The pace at which data is growing is exponential. With new data sources being created and connected, enterprises are overwhelmed with data management. Furthermore, integrating insights from AI and IoT and harnessing all the data for business outcomes becomes even more challenging. However, everyone across all organizational levels, including CDOs, data analysts, and customer support, wants to harness data strategically to drive their organization ahead. In this evolving business landscape, organizations increasingly rely on data to make better decisions, forging us into a data-driven era. However, data on its own is of little value unless it is treated and managed well to derive meaningful information. This is where data cataloging, data governance, and data quality come into play.
According to IDC’s projection, global data will reach over 175 Zettabytes by 2025, marking a phenomenal fivefold rise from 2018. Parallelly, the Big Data analytics market is expected to surpass USD 745 billion by 2030 with a CAGR of 13.5% from 2023 to 2030. This exponential growth makes it more challenging for businesses to store, manage, and harness the data efficiently.

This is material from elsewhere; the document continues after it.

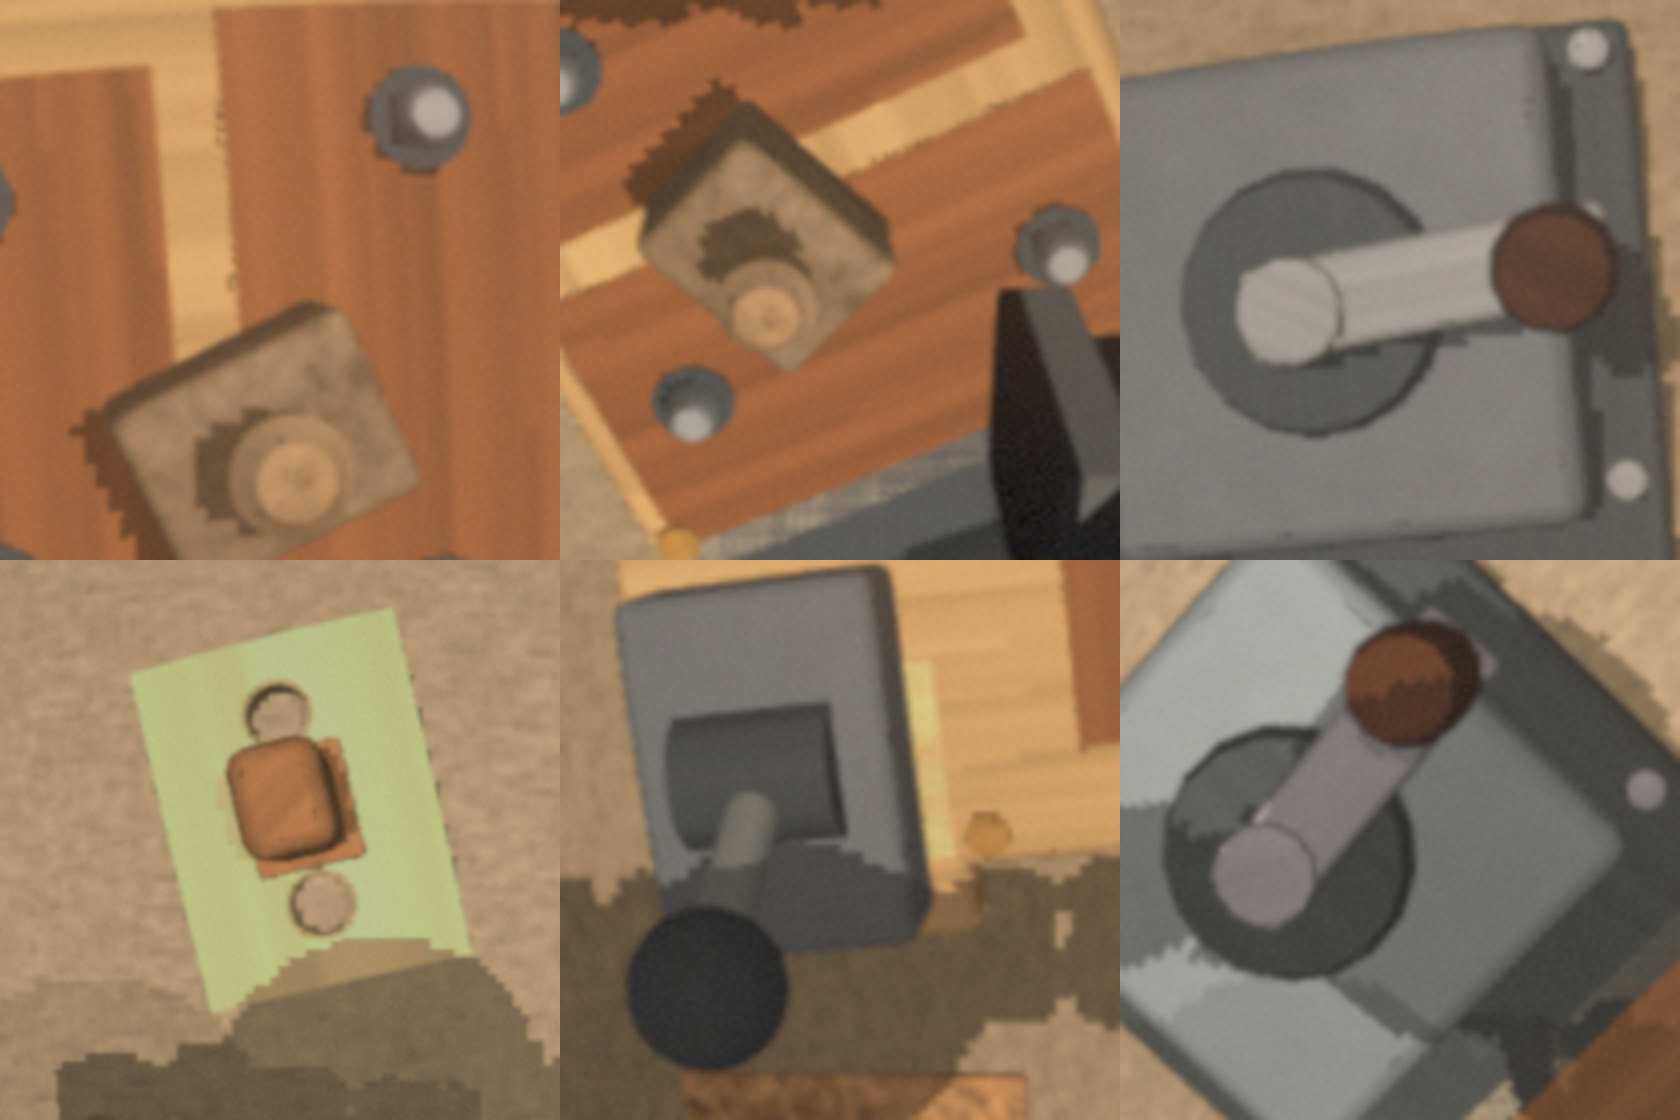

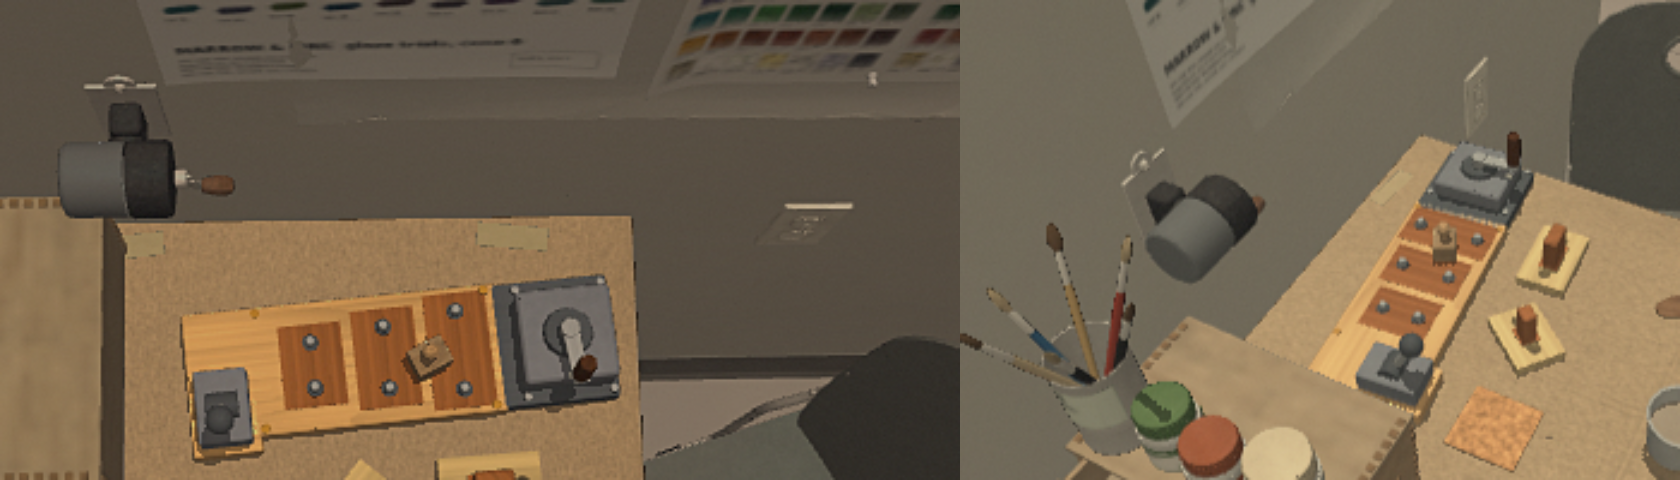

This blog is a comprehensive guide on effective data management via data cataloging, data governance, and data quality, encompassing the principles, key components, and importance. It will also cover how the three aspects of data management are interconnected, overlapping, and essential.
What is data cataloging?
As per an IDC Report (2019), ineffective tasks take up 44 percent of data professionals’ time. This results in a 47 percent loss of preparatory time and a 51 percent loss of search time.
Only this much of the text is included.